По школе ходила легенда о том, как Мария Петровна усмиряла пятый «д» — рассадник хулиганья и источник отчаяния учителей. Дело было так. Первое знакомство Марии Петровны с монстрами пятого «д» состоялось в коридоре, где ее встретили воплями: «А у нас в классе света нет!» Трюк известный — в патрон засовывается бумажка. Урок был последний. Заранее торжествующие монстры были уже в пальто. Мария Петровна хладнокровно парировала: «Не беда, буду рассказывать в темноте». С недовольными стонами ученики, не раздеваясь, кое-как заняли положенные места. Мария Петровна открыла рот… Конечно же она приготовила нечто умопомрачительное. Через пять минут в классе воцарилась тишина. Монстры обалдело внимали. Звонок с урока восприняли почти как личное оскорбление.

На следующем уроке свет в классе был. Монстры, хотя и без уличной одежды, сидели за партами, вальяжно развалившись. Снисходительно изрекли: «Рассказывайте!» Мария Петровна властно скомандовала: «Сначала сядьте как следует!» Ошалев от неожиданности, монстры повиновались. Через несколько уроков Мария Петровна могла вить из них веревки.

Я историю любила, перед Марией Петровной благоговела. Не уверена, что все девчонки разделяли мое благоговение. Но мальчишки перед ней преклонялись, это точно. Она умела утихомирить и осадить без нотаций. Как-то во время урока она заметила, что двое весьма беспокойных, хоть и не глупых, мальчишек упоенно углубились в некое деяние, явно не имеющее отношения к истории. Не прерывая рассказа, она величаво приблизилась к их парте. Со сдержанным смешком провозгласила: «Я-то думаю, чем Шахов с Пинегиным так увлеклись? А они где-то вошь изловили, гоняют ее по парте!» Как же мы хохотали, стены тряслись! И никаких традиционных моралей. Даже вошь не изъяла. Кому после такого захочется угодить Марие Петровне на язык!
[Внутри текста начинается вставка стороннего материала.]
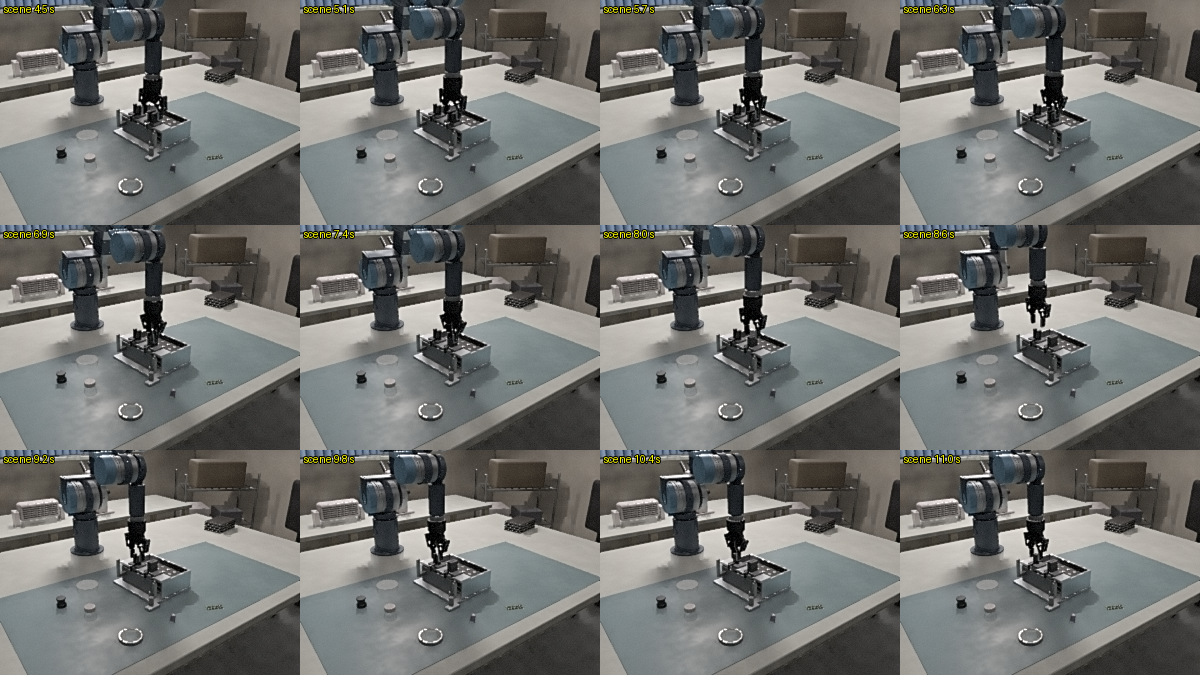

Учебников по истории тогда не было. Мария Петровна учила нас писать конспекты. Заставляла не просто заучивать факты и положенное истолкование, а анализировать и самим делать выводы. По истории мы писали сочинения. Иногда мне удавалось угадать, какую тему предложит Мария Петровна. Помню сочинение, в котором надо было дать обоснованную оценку политики Людовика Одиннадцатого, в другом обсуждались заслуги Петра Первого.

Мария Петровна работала также в пединституте, читала методику преподавания истории, вела практику. В двадцатые годы подвизалась на рабфаке. Многие из ее учеников-рабфаковцев сидели теперь в руководящих креслах. Их помощью и поддержкой она при случае пользовалась, не злоупотребляя оной. Во время рабфаковской деятельности, ее привлекли к суду общественности за рассказ о жизни и творчестве Леонардо да Винчи. Судилище долго гремело, оценивая ее преступление в свете тогдашней аксиомы ничтожества личности в истории. Конец затянувшемуся хаю положил некто здравомыслящий: «А хоть интересно было? — Еще бы, конечно! — Так о чем говорить?» На том судилище и окончилось. Обошлось без костра и без административных мер.